Nearly every U.S. state has issued one or more fish-consumption advisories related to mercury in the last several years, indicating that the problem is widespread. But the Adirondacks are especially susceptible after experiencing decades of acid rain, Driscoll said.

Sulfur and nitrogen emissions from Western power plants tend to blow East and get "wrung out" over the Adirondacks, changing the pH balance of the soil and water.

"It’s naturally sensitive, but you have a sort of double whammy with the acid rain," he said.

Scientists have found that adding sulfuric acid to a lake or wetland causes a bacterial interaction that leads to increased production of methyl mercury.

It could also mean mercury has less opportunity for "biodilution," Driscoll said.

"One idea is that the acid rain has affected the number and productivity of organisms in lake, so the mercury gets distributed at a very high level among the fish that are left," he explained.

A third factor is that acidified lakes inhibit a natural process that removes mercury from water by transforming it into a gas, he added.

Mercury contamination is often strongest in shallows and wetlands, which Sheehan noted are "cradles of aquatic life — exactly where you don’t want to have it."

Controlling coal

Coal-fired power plants are currently the largest source of mercury emissions in the U.S., the study found. Although total mercury emissions in the U.S. were cut in half from 1990 to 2002, that reduction was mostly due to stricter pollution controls for waste incinerators.

The amount of mercury emitted by coal-fired power plants declined only 13.7 percent over the same time period, from 116,000 pounds to 100,000 pounds.

The HRBF study suggests that the U.S. Environmental Protection Agency’s national models have underestimated the extent of mercury deposition in areas near coal-fired utilities and other large emission sources.

"The EPA had suggested that local sources probably weren’t that significant," Driscoll said. "But we applied a local-scale model."
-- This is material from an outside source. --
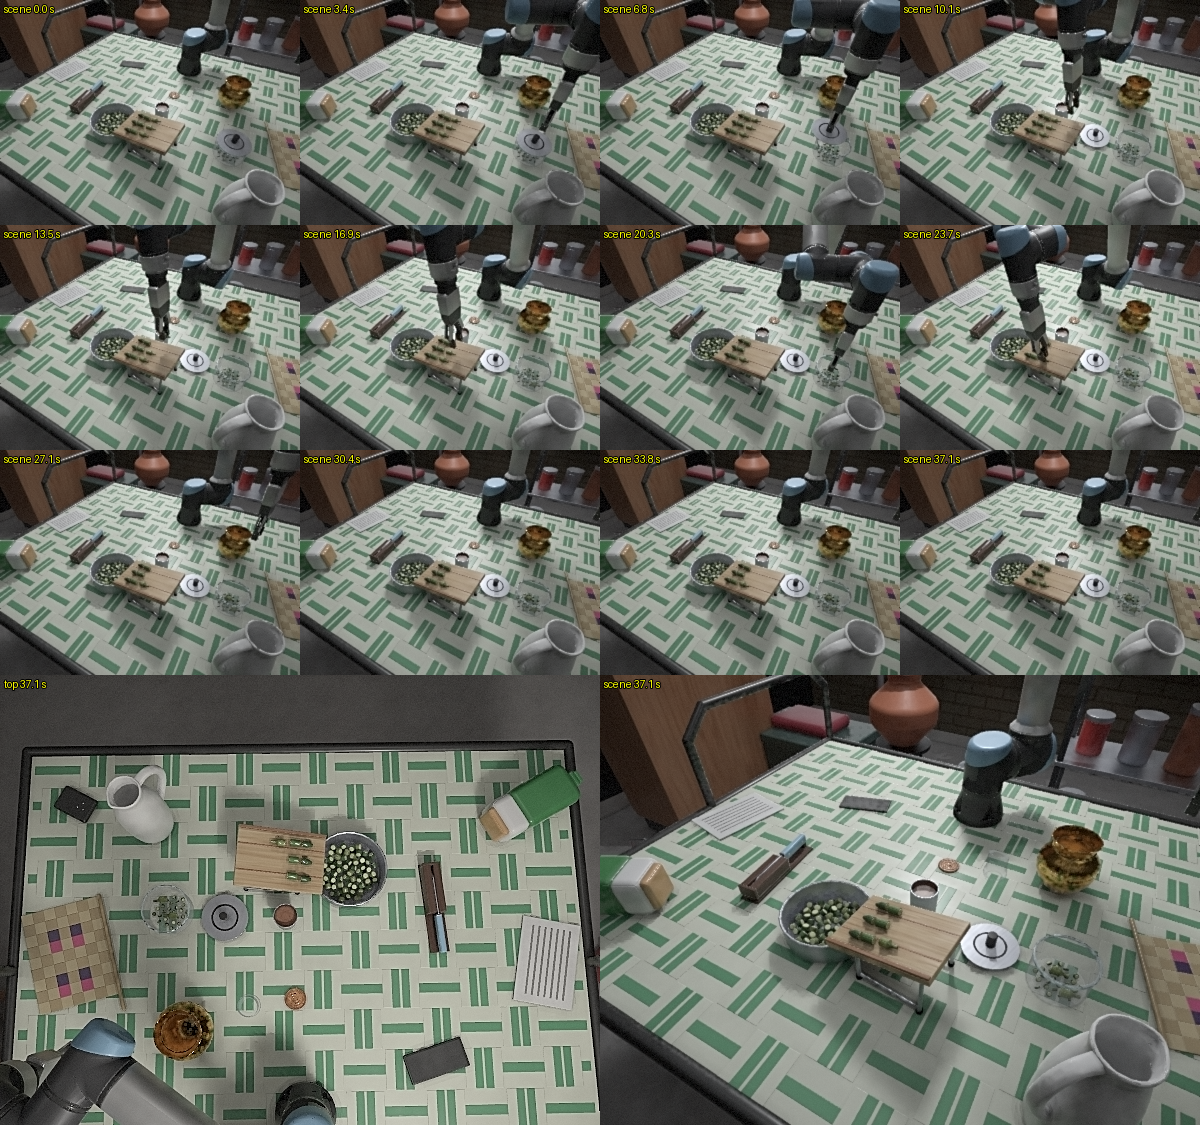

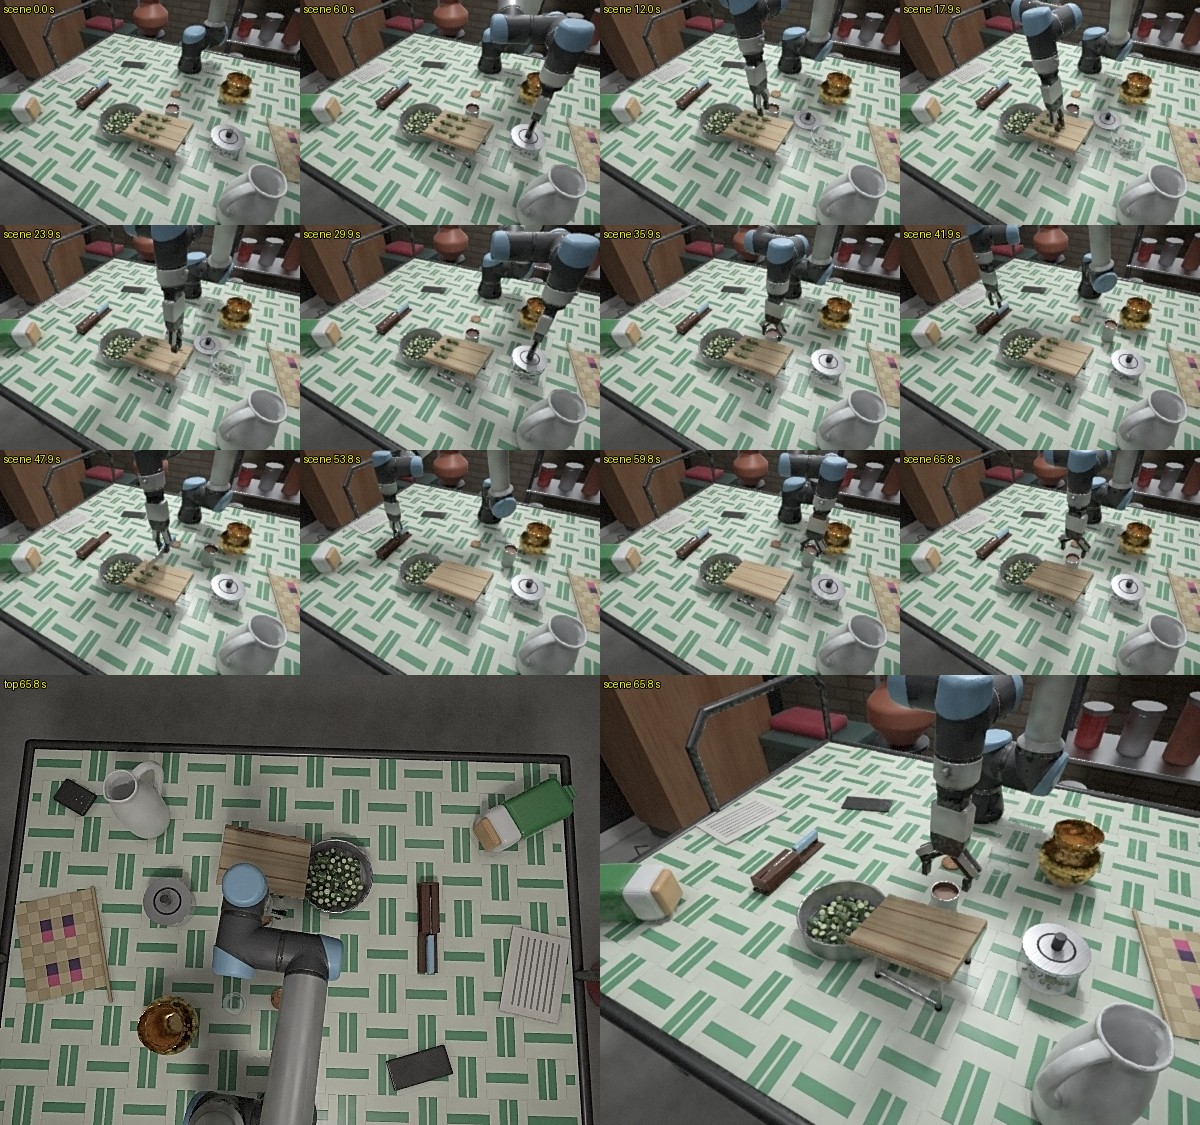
Looking specifically at an area near a coal-fired power plant in southern New Hampshire, the HBRF team found levels of mercury deposition that were four to five times higher than levels estimated by the EPA’s model.

Their study noted that the bulk of emissions from coal-fired power plants in the Northeast are in the form of reactive gaseous mercury, which generally travels no more than 150 miles from its source.

Sheehan and other environmentalists think that should raise a red flag about emissions trading, a policy that allows facilities emitting less than the maximum pollution allowance to sell "credits" to facilities that exceed the allowance.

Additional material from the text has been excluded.